Я достала из сумочки фотографию.
— Вот его последняя школьная фотография. Выпускной класс, — я протянула ей снимок.
— Это мой класс, — рассмеялась Ольга Николаевна. — А это я, — она указала на девчушку, стоящую впереди Когтя.
«Ну конечно, вот почему мне показалось знакомым ее лицо», — мелькнуло у меня в голове.
— Так кто из наших мальчишек вас интересует?
— Парень у вас за спиной. Ваня Когтев.
Ольга Николаевна побледнела и посмотрела на меня очень внимательно.
— Кто вы?
Я поняла, что что-то произошло и только чистосердечное признание поможет мне понять, что именно, и приблизиться к информации о Когте.
— Вы правы, я не журналистка. Я детектив. Частный детектив. Я никак не связана с милицией. Когтев… он связан с делом, которое я расследую по просьбе частного лица. Мне многое неясно в этой истории. Чтобы в ней разобраться, я должна понять, что он за человек.
— Когтев… Он страшный человек. Только я не понимаю… — Ольга Николаевна помолчала. — Это Дима.
— Какой Дима?
— Это Дима Сапелкин… Почему вы называете его Когтевым?
Признаюсь, это был удар в солнечное сплетение. Так, наверное, чувствуют себя боксеры в нокдауне. Откуда-то сверху падают секунды, отсчитываемые голосом судьи, и, если к исходу девятой ты не очнешься, тебе засчитают чистое поражение. Мои способности к логическому мышлению были ошеломлены этой информацией. Я просто не знала, что ответить на ее вопрос. Не объяснять же, что я украла в доме Когтя альбом с фотографиями, на которых — на всех — был человек, которого она называет Димой Сапелкиным.
— Что с вами? — услышала я голос Ольги Николаевны и вернулась в реальность. — Это действительно Сапелкин. Дима. Моя первая любовь…
— Извините, Ольга Николаевна. Меня ввели в заблуждение… Так это Дима… А Когтев?
— Вот же он.
Конечно же, она указала на того, кого я три дня искренне считала Сапером.

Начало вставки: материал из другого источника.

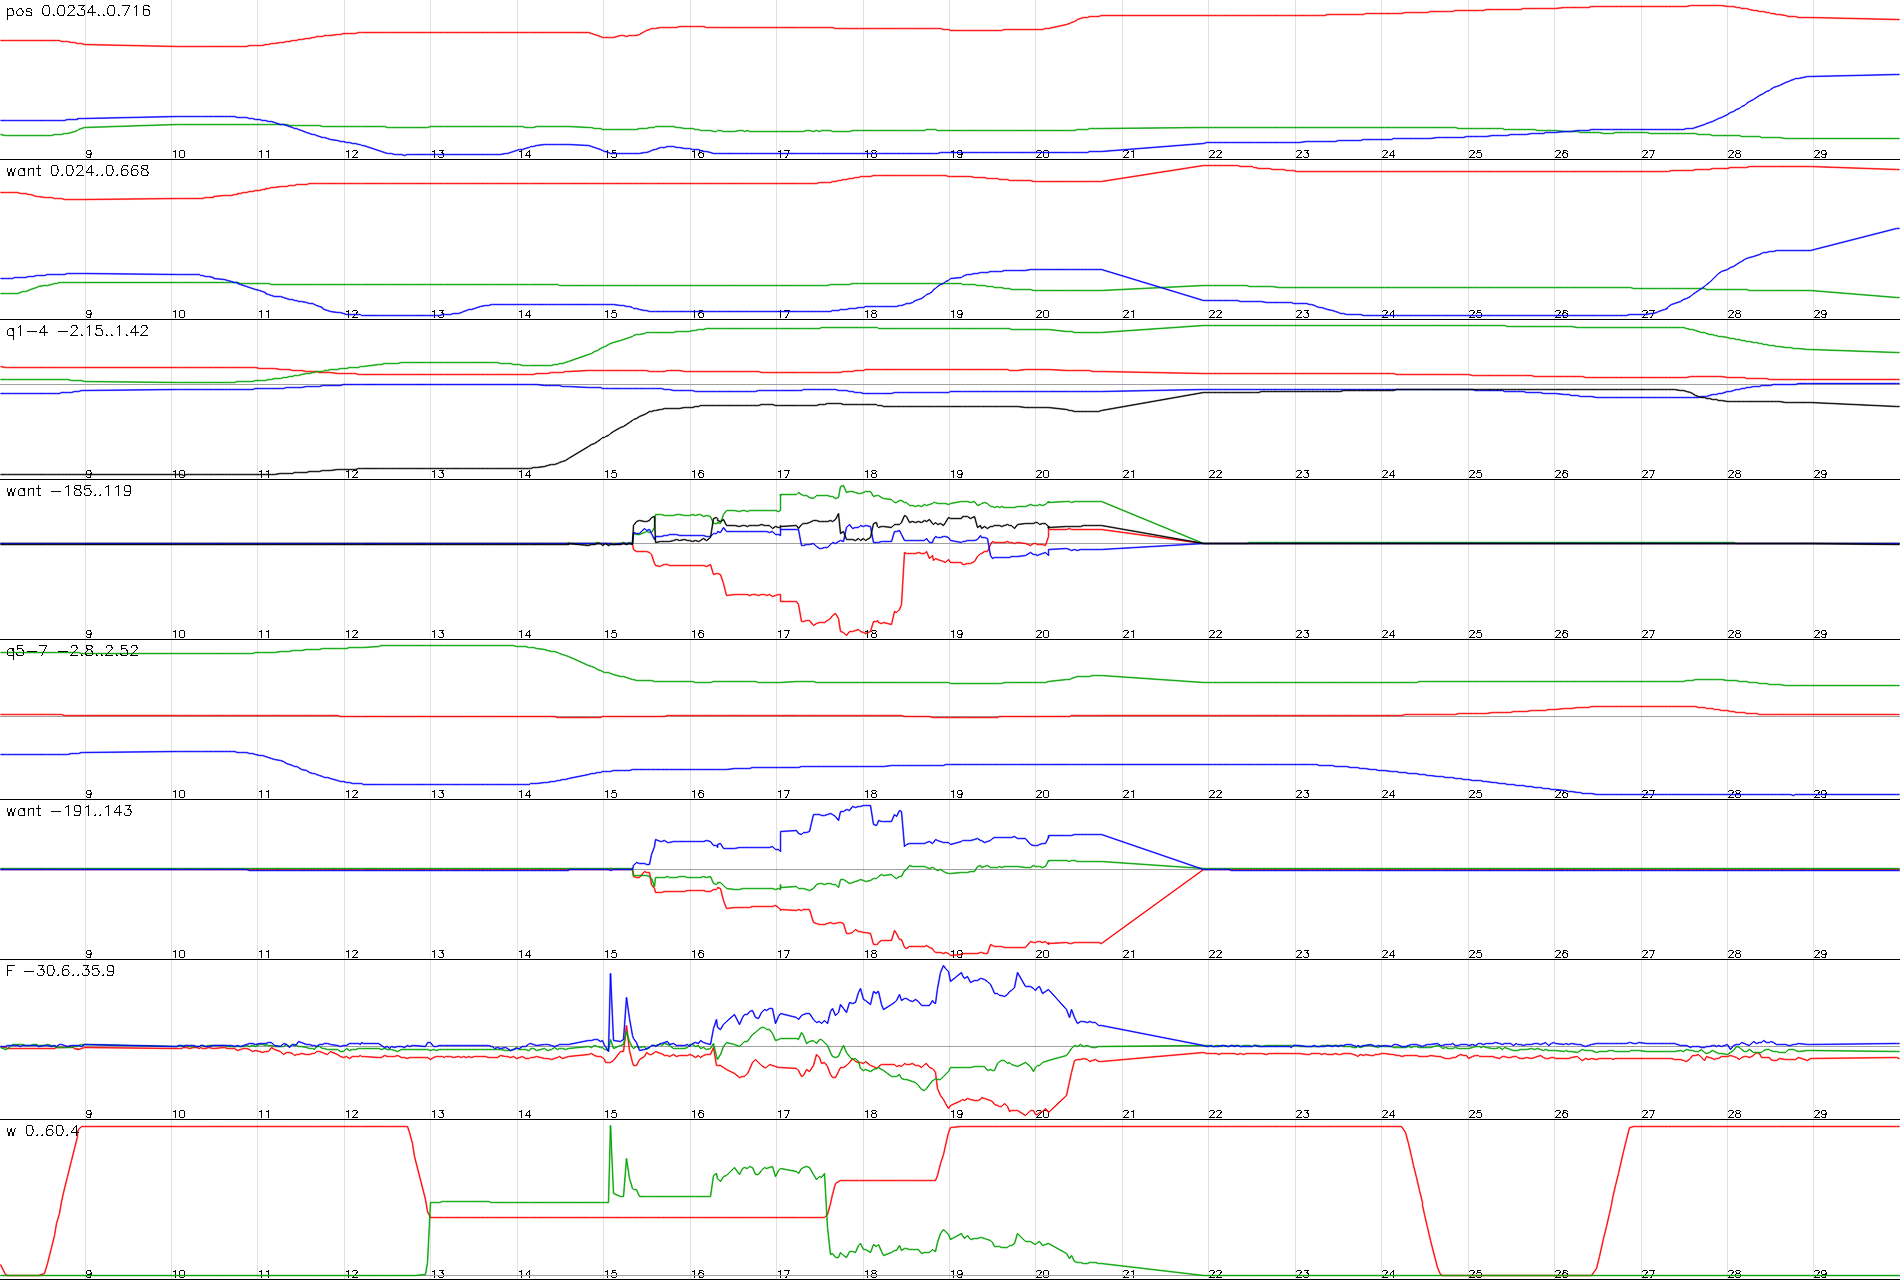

— Ольга Николаевна, не могли бы мы поговорить где-нибудь там, — я кивнула в сторону окна, за которым виднелась парковая зелень.
Она взглянула на часы.
— У меня сейчас окно — два урока. Пойдемте в парк.
Не знаю, может быть, избавление от назойливой школьной атмосферы подействовало на меня благотворно, но, пока мы шли от школьного двора до входа в парк, в голове у меня начало проясняться.
Рокировка. Классический прием не только в шахматах, но и в криминальных историях. Правда, чтобы его применить, нужно обладать хоть каким-то талантом к построению интриги. Для этого требуется изобретательный ум, тонкая наблюдательность, определенные актерские способности, умение просчитывать психологические реакции. Меня поймали на недооценке личности главного героя, на инертности мышления интеллектуалки, на высокомерии, выразившемся в первом слове, пришедшем мне на ум при попытке идентифицировать ситуацию: «Гопота!»
В подвале собственного гаража сидит Коготь, а Сапер, прикрывшийся его именем, заставляет меня его убить. Мотивов я по-прежнему не знаю, но ощущение близости разгадки уже овладело мною.
И как я подозреваю, разгадка будет связана с тем, что мне сейчас расскажет Ольга Николаевна.
К тому же я вспомнила предсказание магических костей, полученное мной в когтевском доме.
«Если человек расскажет вам, кого и как он любил, вы многое поймете».
Тогда оно мне показалось странным.
А ведь это случилось сразу после того, как ко мне в руки попали фотографии Сапера, Димы Сапелкина…
По узким асфальтированным дорожкам мы зашли на какой-то полуостров, заросший кустами. Ольга Николаевна уверенно вела меня на знакомое ей место. В конце полуострова в самой гуще кустов оказалась уединенная лавочка, со всех сторон загороженная от любопытных взглядов случайных прохожих. Ольга Николаевна жестом пригласила меня сесть.
Шагах в пяти от нас тихо колебалась светло-зеленая, основательно зацветшая поверхность паркового пруда.
Ольга Николаевна достала сигареты. Руки ее дрожали.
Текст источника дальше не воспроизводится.